Multimedia can really enhance communication, especially with good visual design, but too much flash and dazzle can also get in the way. Right now I see more of the latter than the former -- and I'm sick of downloading ads! Here's hoping this all changes: I'd like to see more art, better visual navigation, and fewer billboards here on the Infobahn.
For my own part, I'll try to keep your interest by providing something worth reading. Sometimes I write articles for publications, and naturally I think they're worth reading, so I put them here when I can. I've appended true stories to many of these pages, even the ones that are just collections of links, and most pages have an epigram near the bottom.
My pages are designed to look okay from a text browser, and they don't use a whole lot of bandwidth even when a graphical browser is used. ASCII graphics also come in handy for this, and you might see a few of my ASCII graphics .sig files lurking at the bottom of some pages (after the epigrams). I will endeavor not to use ASCII emoticons as a substitute for good writing! :-)
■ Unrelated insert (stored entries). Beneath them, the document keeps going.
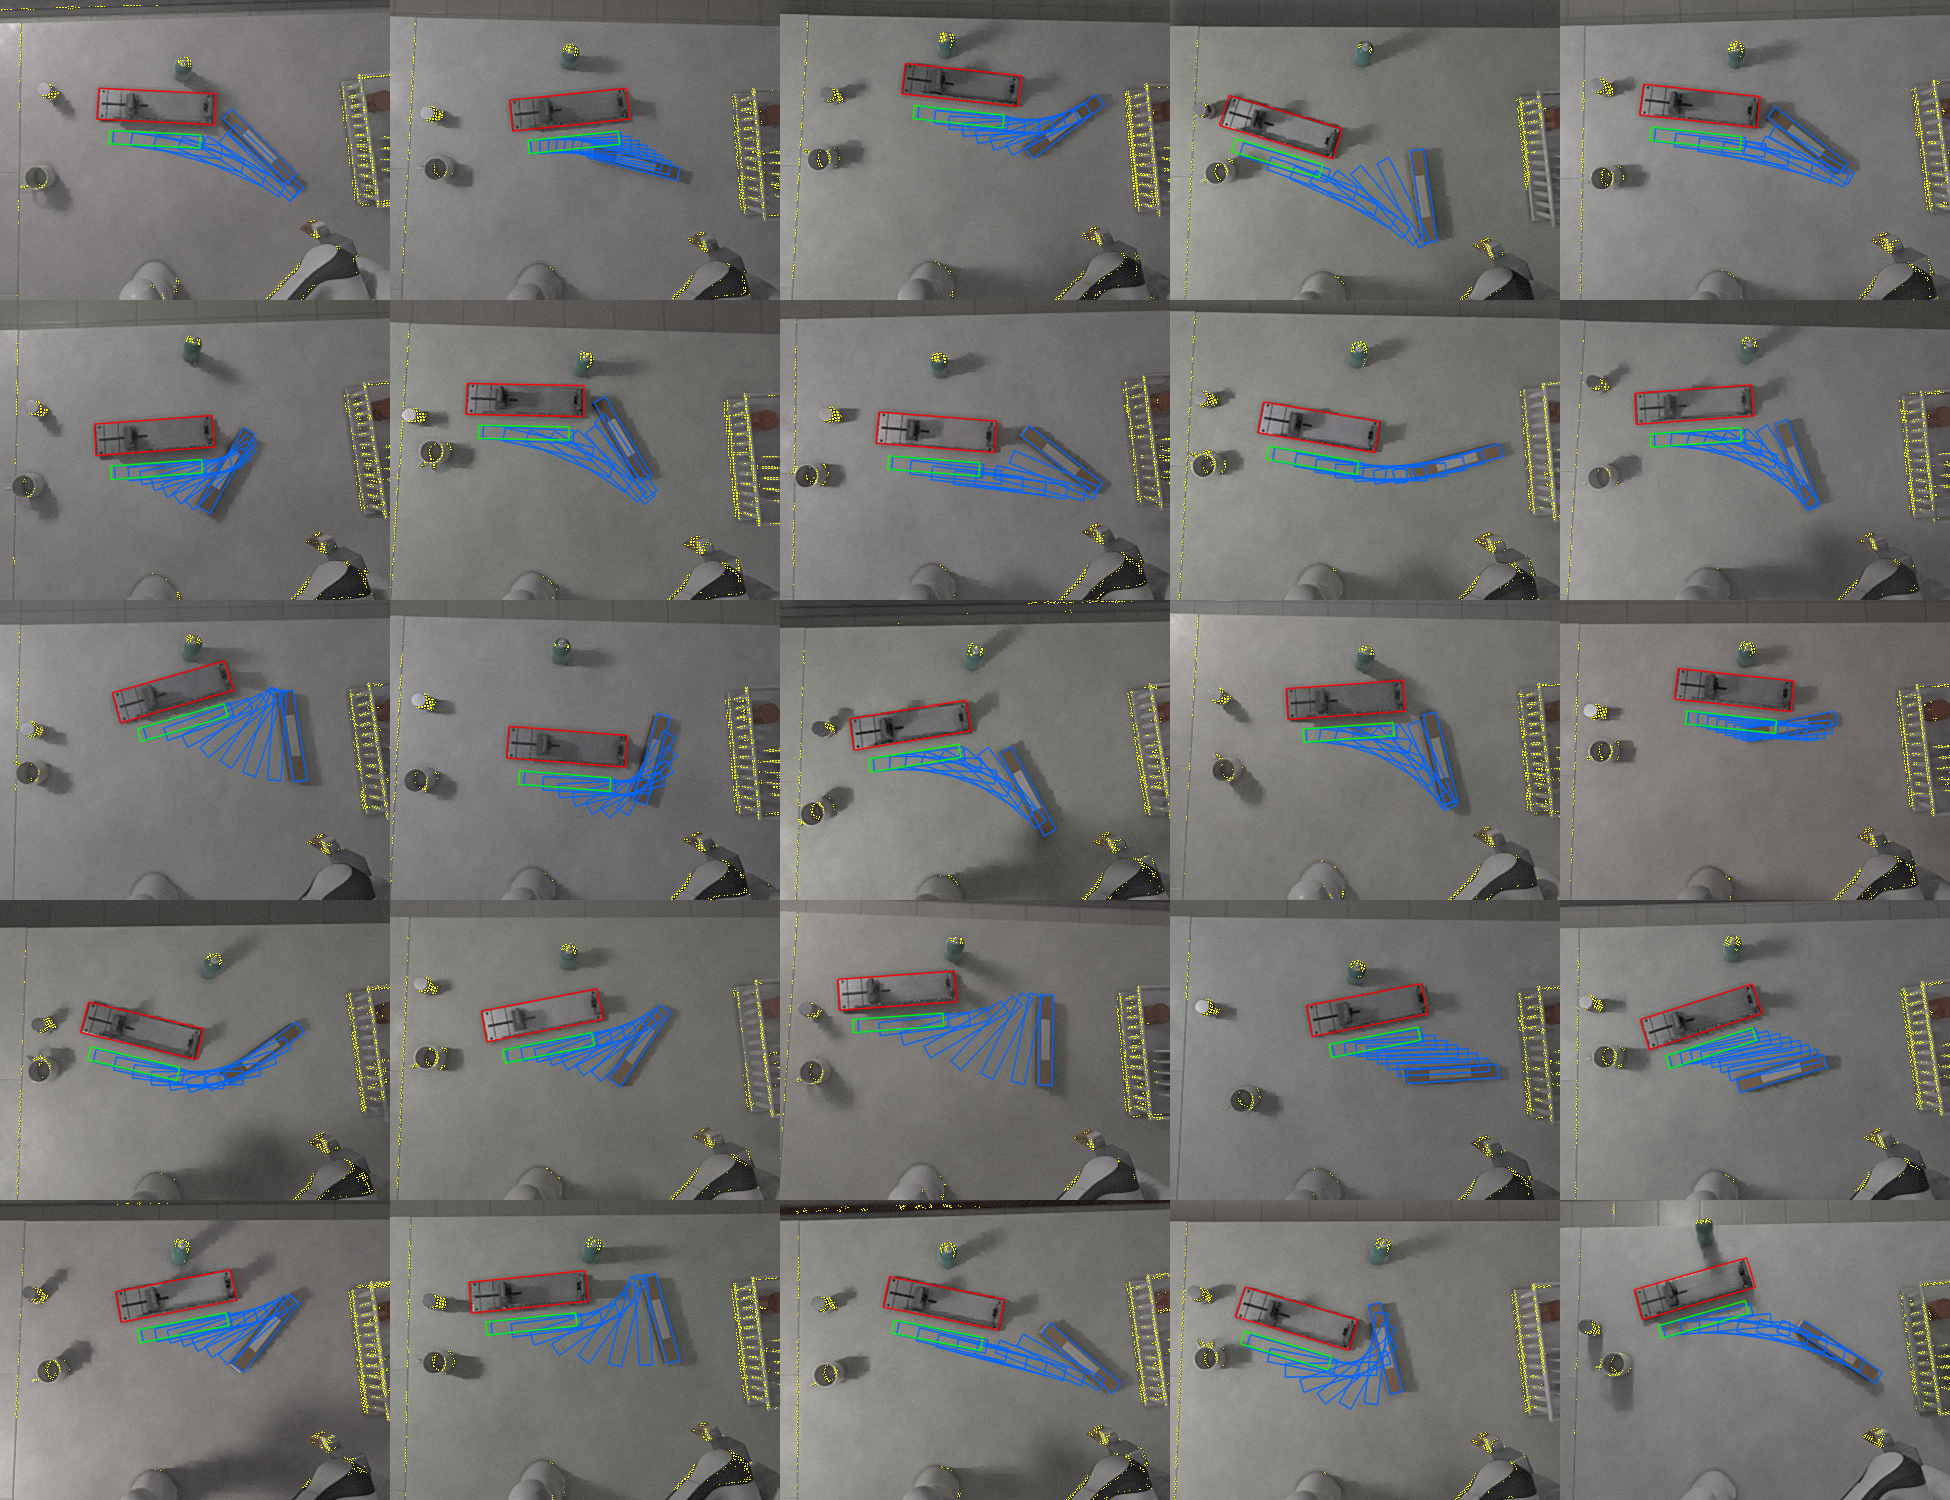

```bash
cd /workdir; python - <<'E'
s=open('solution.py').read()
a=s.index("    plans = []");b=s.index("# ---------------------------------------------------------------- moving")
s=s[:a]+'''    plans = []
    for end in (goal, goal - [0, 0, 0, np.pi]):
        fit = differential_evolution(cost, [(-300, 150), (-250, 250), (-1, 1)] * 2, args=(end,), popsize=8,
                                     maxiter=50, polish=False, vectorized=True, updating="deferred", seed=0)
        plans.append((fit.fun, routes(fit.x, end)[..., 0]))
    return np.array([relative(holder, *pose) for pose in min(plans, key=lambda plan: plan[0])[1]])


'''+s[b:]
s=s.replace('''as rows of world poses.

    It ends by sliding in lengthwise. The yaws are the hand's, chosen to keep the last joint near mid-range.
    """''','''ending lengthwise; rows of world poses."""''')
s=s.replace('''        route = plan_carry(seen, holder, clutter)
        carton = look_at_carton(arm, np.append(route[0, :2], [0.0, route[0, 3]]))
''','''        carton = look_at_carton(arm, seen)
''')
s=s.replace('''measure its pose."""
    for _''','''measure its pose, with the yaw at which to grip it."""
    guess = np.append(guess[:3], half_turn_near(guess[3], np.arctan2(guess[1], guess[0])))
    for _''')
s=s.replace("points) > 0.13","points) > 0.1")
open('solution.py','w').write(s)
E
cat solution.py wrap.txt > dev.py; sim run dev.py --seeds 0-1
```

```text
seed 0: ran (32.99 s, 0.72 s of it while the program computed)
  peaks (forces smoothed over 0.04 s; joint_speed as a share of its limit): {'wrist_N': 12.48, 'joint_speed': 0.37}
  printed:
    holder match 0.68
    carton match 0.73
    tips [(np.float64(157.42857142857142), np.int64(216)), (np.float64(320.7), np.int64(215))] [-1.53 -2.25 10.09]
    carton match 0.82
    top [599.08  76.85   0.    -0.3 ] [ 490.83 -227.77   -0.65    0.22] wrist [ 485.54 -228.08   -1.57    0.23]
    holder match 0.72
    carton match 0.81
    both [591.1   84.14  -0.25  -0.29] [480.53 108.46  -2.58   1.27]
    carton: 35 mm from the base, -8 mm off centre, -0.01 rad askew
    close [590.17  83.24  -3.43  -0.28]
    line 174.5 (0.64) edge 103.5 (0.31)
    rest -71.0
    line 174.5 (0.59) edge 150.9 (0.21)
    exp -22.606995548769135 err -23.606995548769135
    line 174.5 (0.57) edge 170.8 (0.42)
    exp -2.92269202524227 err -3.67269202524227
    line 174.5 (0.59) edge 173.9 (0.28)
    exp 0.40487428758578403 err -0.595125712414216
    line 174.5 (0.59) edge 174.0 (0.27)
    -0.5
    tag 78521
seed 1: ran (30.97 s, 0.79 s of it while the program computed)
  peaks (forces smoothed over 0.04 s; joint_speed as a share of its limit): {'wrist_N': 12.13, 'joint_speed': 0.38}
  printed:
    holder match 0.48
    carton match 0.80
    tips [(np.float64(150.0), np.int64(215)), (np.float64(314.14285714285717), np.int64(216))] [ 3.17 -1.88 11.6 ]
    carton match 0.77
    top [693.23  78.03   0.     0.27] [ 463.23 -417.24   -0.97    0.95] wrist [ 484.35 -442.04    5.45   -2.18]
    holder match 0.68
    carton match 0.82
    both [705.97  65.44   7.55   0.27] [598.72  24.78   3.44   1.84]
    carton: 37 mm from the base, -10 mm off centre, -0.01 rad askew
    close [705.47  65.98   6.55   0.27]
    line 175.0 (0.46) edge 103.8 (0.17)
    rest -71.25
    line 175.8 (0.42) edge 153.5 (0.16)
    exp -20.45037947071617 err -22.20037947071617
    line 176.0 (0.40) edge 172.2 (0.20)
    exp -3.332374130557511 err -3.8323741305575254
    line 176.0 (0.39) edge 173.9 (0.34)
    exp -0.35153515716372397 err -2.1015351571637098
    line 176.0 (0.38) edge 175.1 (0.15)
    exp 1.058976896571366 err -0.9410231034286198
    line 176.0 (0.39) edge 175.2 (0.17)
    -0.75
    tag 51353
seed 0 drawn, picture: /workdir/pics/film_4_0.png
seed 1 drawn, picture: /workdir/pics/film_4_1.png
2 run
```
I've got one little bitty low-bandwidth animated GIF file in these pages, but in general I don't like them: they gobble up bandwidth and browsers don't seem to know when they're done loading them (or, at least, they don't indicate it).
(A tip for all you web page designers out there: You know that old saying about a picture being worth a thousand words? It's not a reference to byte count!)
These pages also don't play any annoying background noises; there are some sounds here and there, but you have to select them to hear them. I know a great way to give your web pages some background music while using very little bandwidth: just quote a catchy and popular lyric fragment ("I feel stupid/And contagious"), and it will become a meme stuck in the reader's head while reading your web pages, and perhaps even for the rest of the day!. That's the way, uh huh, uh huh, I like it, uh huh, uh huh.
Oh, also, I really hate frames. I don't use them, and my links go to frame-free pages whenever possible. You're welcome.
Maybe someday the browser-makers will figure out how to implement frames so that users could actually navigate them with keyboard shortcuts, or let the "Reload" or "Images" buttons actually do something reasonable on a page that uses frames. Until that day comes, though, I'm agin 'em.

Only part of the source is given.